An individual decides to drive home after an evening out despite being knowingly over the legal alcohol limit; before completing their journey they are stopped by the police and charged with driving under the influence. In a parallel universe, the same scenario occurs but with one key difference – prior to being pulled over by the police the individual’s intoxication leads to an accident that causes serious injuries for passengers in another car. How should we view the perpetrator in these two incidents?

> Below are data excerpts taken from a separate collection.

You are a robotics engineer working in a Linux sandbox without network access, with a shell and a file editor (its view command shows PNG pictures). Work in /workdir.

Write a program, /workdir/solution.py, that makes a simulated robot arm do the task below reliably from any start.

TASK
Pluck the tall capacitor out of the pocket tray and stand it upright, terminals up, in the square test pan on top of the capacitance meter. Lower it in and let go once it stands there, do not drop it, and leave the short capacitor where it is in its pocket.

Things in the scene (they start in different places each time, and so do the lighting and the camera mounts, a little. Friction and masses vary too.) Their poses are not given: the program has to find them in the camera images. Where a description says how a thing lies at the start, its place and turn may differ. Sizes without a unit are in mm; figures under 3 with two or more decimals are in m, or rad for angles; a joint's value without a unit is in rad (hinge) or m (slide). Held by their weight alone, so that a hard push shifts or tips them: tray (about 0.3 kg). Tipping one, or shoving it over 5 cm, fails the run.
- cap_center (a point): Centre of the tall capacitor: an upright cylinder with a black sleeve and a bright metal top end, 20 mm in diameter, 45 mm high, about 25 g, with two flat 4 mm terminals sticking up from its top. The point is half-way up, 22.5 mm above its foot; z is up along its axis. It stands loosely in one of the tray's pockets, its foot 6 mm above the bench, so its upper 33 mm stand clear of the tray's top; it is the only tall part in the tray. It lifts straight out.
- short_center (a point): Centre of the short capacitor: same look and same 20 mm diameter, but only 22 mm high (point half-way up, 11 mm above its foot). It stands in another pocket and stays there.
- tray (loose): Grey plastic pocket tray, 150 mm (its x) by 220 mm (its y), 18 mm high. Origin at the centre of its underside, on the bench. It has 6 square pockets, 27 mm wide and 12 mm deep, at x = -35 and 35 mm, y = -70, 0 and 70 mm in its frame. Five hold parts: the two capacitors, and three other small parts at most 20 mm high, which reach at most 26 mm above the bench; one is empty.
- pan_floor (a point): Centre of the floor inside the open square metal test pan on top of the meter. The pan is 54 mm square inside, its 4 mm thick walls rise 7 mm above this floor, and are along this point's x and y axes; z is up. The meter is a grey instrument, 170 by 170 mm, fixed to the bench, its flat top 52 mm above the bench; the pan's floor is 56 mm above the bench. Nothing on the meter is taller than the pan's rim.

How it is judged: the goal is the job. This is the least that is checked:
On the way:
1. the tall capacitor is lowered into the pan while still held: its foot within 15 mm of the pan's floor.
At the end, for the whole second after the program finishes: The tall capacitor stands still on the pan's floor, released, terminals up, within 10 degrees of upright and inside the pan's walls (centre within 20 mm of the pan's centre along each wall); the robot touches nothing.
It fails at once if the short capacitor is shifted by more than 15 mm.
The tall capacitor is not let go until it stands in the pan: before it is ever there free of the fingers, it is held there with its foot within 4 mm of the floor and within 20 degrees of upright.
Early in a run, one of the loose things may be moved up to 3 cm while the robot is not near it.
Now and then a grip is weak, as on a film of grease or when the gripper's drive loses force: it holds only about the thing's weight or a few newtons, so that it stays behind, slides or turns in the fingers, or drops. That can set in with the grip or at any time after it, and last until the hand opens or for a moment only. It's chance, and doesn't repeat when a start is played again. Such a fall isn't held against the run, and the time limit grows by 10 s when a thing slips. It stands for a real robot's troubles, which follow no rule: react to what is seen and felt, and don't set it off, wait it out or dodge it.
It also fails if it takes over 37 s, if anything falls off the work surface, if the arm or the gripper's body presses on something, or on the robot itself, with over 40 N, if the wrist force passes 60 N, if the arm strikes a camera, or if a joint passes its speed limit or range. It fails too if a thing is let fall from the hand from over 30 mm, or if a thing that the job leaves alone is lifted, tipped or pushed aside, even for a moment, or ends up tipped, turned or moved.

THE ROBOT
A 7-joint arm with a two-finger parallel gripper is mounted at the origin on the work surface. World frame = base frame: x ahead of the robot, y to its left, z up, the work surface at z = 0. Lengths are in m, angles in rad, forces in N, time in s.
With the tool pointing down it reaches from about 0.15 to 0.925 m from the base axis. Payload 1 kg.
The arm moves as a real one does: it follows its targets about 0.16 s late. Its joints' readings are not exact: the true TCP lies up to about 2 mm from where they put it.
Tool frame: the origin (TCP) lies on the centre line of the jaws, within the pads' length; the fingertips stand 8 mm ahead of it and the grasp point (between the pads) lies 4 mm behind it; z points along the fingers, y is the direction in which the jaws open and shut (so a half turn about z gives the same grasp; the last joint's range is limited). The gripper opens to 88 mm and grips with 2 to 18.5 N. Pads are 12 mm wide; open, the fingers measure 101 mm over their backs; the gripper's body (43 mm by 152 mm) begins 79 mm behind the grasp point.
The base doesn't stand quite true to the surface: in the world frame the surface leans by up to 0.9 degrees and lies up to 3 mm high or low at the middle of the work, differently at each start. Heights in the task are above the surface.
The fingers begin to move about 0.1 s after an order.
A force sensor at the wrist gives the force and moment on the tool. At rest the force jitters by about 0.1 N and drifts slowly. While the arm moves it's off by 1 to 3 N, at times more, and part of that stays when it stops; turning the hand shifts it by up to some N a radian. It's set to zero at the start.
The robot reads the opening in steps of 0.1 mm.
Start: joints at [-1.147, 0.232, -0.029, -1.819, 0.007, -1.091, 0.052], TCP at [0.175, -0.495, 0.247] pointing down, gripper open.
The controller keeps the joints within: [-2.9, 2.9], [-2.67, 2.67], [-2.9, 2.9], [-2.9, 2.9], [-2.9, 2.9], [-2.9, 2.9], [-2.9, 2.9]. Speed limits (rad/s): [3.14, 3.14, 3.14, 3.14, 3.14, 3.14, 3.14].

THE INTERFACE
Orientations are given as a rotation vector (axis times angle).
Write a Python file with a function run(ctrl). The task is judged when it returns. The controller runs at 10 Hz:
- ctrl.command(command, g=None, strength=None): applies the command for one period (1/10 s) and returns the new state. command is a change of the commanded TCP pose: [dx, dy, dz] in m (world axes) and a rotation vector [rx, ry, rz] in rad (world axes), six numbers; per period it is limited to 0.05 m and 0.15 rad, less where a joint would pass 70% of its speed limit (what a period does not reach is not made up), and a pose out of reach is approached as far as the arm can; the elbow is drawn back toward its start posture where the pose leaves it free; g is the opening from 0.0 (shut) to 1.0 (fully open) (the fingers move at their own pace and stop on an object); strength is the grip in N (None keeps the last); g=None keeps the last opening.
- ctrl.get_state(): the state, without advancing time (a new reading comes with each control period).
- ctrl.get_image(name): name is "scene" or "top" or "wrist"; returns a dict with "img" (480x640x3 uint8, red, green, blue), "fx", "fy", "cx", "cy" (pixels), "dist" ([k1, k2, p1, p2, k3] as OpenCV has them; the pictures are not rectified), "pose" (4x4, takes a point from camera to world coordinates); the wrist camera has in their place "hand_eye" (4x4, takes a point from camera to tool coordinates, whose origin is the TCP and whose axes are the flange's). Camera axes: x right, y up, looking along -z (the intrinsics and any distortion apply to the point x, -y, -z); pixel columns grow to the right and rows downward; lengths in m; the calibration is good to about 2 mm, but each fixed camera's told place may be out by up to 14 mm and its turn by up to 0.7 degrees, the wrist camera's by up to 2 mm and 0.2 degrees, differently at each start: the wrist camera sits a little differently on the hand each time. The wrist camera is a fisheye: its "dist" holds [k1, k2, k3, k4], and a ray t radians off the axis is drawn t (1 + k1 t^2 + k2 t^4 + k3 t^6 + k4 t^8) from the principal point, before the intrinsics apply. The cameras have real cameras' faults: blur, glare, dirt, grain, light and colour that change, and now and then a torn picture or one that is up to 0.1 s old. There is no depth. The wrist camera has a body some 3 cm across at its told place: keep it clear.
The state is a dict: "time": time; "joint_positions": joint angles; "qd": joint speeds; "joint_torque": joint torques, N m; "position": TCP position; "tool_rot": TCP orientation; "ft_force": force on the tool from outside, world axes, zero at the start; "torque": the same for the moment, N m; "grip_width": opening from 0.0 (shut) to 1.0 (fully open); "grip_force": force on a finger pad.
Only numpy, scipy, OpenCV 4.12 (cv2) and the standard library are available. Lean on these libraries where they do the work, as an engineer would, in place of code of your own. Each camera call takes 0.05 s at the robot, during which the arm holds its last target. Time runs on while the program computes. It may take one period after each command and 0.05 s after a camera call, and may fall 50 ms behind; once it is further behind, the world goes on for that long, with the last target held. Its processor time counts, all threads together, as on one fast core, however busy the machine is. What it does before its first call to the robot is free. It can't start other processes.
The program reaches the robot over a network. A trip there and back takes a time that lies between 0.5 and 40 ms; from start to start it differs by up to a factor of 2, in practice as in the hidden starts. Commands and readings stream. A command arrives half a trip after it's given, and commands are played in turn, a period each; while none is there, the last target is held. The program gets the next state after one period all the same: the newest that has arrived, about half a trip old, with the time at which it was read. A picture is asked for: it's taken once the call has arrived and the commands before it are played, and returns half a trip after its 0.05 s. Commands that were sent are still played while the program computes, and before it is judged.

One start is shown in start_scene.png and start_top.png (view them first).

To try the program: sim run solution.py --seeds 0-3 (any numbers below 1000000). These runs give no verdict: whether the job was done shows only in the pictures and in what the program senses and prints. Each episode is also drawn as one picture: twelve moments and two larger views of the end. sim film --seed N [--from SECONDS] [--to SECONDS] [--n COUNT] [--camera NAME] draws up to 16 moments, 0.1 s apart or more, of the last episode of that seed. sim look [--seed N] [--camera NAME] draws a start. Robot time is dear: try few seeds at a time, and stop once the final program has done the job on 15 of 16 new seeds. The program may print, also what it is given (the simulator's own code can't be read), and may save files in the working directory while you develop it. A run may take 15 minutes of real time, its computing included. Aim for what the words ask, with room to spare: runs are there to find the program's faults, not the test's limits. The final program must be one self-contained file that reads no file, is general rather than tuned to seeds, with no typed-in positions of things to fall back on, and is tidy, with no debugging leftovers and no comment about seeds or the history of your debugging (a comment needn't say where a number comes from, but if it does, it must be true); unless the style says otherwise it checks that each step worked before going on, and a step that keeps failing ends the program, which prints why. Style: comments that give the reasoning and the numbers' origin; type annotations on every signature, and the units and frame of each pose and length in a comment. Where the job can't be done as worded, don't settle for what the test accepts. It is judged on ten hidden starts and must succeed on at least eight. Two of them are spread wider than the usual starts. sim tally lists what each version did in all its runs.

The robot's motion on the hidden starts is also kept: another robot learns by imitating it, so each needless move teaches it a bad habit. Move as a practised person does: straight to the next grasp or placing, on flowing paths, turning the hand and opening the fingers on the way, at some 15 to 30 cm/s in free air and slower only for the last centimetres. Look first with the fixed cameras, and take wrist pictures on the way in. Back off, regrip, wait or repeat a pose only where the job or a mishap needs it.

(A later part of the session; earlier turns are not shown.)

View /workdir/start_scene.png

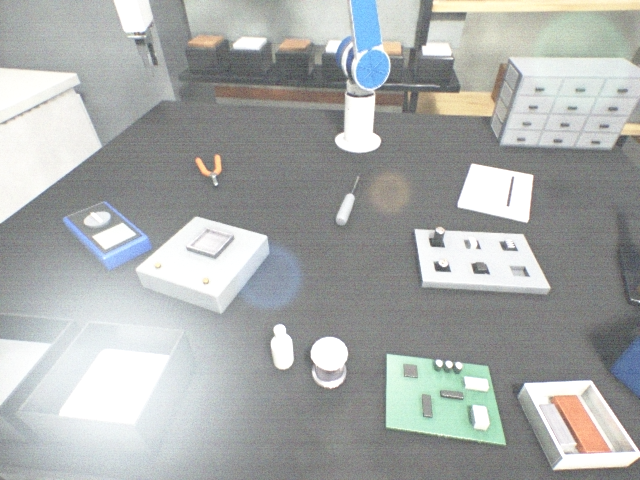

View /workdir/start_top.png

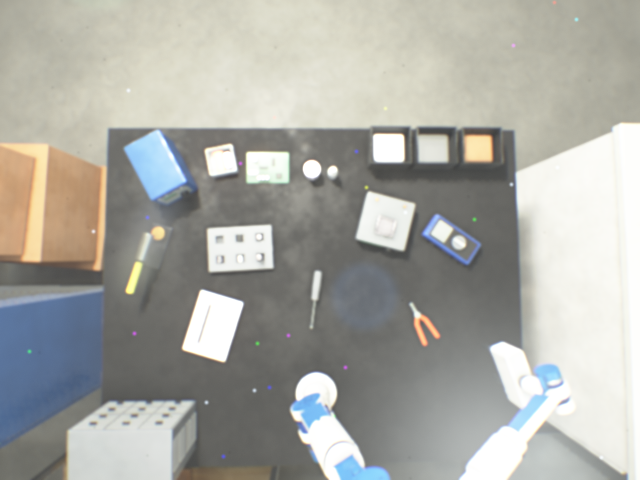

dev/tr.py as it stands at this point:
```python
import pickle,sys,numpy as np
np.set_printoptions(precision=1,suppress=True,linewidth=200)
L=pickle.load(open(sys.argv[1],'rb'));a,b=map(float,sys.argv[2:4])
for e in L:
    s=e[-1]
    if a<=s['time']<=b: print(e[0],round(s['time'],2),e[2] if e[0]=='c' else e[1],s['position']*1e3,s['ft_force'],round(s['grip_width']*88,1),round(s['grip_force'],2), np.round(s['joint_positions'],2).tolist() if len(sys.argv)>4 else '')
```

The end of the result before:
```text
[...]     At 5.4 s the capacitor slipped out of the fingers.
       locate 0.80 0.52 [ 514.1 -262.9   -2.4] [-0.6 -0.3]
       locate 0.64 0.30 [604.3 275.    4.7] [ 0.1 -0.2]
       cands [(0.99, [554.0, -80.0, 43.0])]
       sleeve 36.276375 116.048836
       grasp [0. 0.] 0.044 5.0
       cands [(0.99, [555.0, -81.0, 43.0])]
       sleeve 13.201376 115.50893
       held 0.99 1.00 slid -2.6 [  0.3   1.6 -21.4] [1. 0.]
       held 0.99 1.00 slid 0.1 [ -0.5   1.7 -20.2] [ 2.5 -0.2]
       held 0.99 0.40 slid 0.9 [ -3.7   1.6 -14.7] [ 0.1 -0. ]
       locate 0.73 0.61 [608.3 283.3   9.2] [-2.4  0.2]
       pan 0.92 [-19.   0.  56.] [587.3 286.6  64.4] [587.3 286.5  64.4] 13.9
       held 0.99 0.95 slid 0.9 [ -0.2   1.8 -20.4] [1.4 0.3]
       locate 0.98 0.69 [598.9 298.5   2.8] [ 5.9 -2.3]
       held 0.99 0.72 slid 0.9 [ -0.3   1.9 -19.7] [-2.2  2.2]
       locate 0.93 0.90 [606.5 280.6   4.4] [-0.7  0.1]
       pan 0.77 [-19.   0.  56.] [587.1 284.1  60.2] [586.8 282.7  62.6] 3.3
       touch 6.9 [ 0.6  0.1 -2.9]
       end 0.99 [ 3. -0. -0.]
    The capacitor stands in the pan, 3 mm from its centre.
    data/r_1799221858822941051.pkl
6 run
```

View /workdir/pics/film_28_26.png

Our reaction from an ethical[i], and legal, standpoint is often to judge the second version more harshly – because the consequences were far more severe, but should this be the case? In both cases the main failing is identical – the initial flawed decision to drive after excessive alcohol intake. The relative results, however, are due to luck; the individual in the first instance experienced good luck (comparatively), and the other bad. Such judgements are often heavily influenced by the results, even if they are reliant on chance; an example of outcome bias[ii].
Our tendency to judge the quality of a decision by the ultimate consequence is a simple concept. In many instances it is also a prudent one; results often provide a useful gauge of the value of the actions that led to them. However, as with many things, once you add a healthy dose of randomness things start to become problematic.
“A good decision cannot guarantee a good outcome. All real decisions are made under uncertainty. A decision is therefore a bet, and evaluating it as good or not must depend on the stake and the odds, not on the outcome”[iii] (Ward Edwards)
Financial markets are the perfect breeding ground for outcome bias – results are obvious and easy to obtain, whilst judging process and decision quality is incredibly difficult, which means we rely heavily on the former. We also grossly understate the sheer level of unpredictability, largely due to the wonders of hindsight bias and our susceptibility to a compelling narrative.
In reality, our faith in the information provided by any outcome, should be scaled by the amount of luck there is involved. In certain endeavours results provide a good measure of decision quality; in others we hugely exaggerate the importance of outcomes.
Take chess as an example; it is a heavily structured game, dominated by skill, not chance, and with limited luck or randomness in its results. If I played 100 chess matches with Magnus Carlsen, I would lose each one and these outcomes would prove an excellent indication of our relative abilities. You wouldn’t need to watch each match to know this. Outcome bias is rarely a problem in such activities.
Now imagine that I had to enter a portfolio management competition against my seven year old son, where we each had to pick a portfolio of 30 stocks. As much as I might like to believe that I would hold a significant advantage, I know the probability of my selections outperforming his over a single year are not much greater than 50%. Whilst the odds may tilt in my favour as the time horizon extends there are no guarantees – maybe he has picked some stocks that go on to enjoy dramatic growth, or given his portfolio a factor tilt that is in vogue for a number of years. Not only am I faced with prospect of my diligent investment decision making being improved upon by the haphazard selections of a child, but outcome bias means that my son’s investment success may see him appearing on Bloomberg and asked to give his opinion on the Fed’s next move.
Despite the problems of using results as a barometer of decision quality, it remains endemic in investment. We use outcomes as a simple indicator and then weave narratives around these views. We take a difficult problem, simplify it (are results good or bad?) and then create a story to justify the outcome. This pattern of behaviour is evident in a range of poor investment decisions, such as: susceptibility to financial frauds, participation in investment bubbles, performance chasing and excessive short-term trading.
There is an increasing drive by financial regulators to assess the value for money provided by investment professionals by using simple comparative performance metrics, whilst this is an understandable approach to dealing with a fiendishly difficult problem; it creates a situation where a fluky dart thrower is often perceived to have offered a superior service to someone diligent yet unfortunate. These issues are also why performance fees for actively managed funds are so problematic – they egregiously reward the lucky and pay little heed to process or conscientiousness. There are no easy solutions here but being a beholden to outcomes alone is by no means a panacea.
In an investment context it actually seems wrong to refer to outcome bias; rather we should talk about the outcome heuristic. That is we use outcomes as a mental shortcut to simplify a highly complex and inherently unpredictable task. The use of rules of thumb is smart and effective in some domains, using outcomes as a proxy for sound decision making in investment is anything but.
[i] Gino, F., Moore, D. A., & Bazerman, M. H. (2009). No harm, no foul: The outcome bias in ethical judgments.
[ii] Baron, J., & Hershey, J. C. (1988). Outcome bias in decision evaluation. Journal of personality and social psychology, 54(4), 569.
[iii] Vlek, C., Edwards, W., Kiss, I., Majone, G., & Toda, M. (1984). What constitutes” a good decision”?. Acta Psychologica.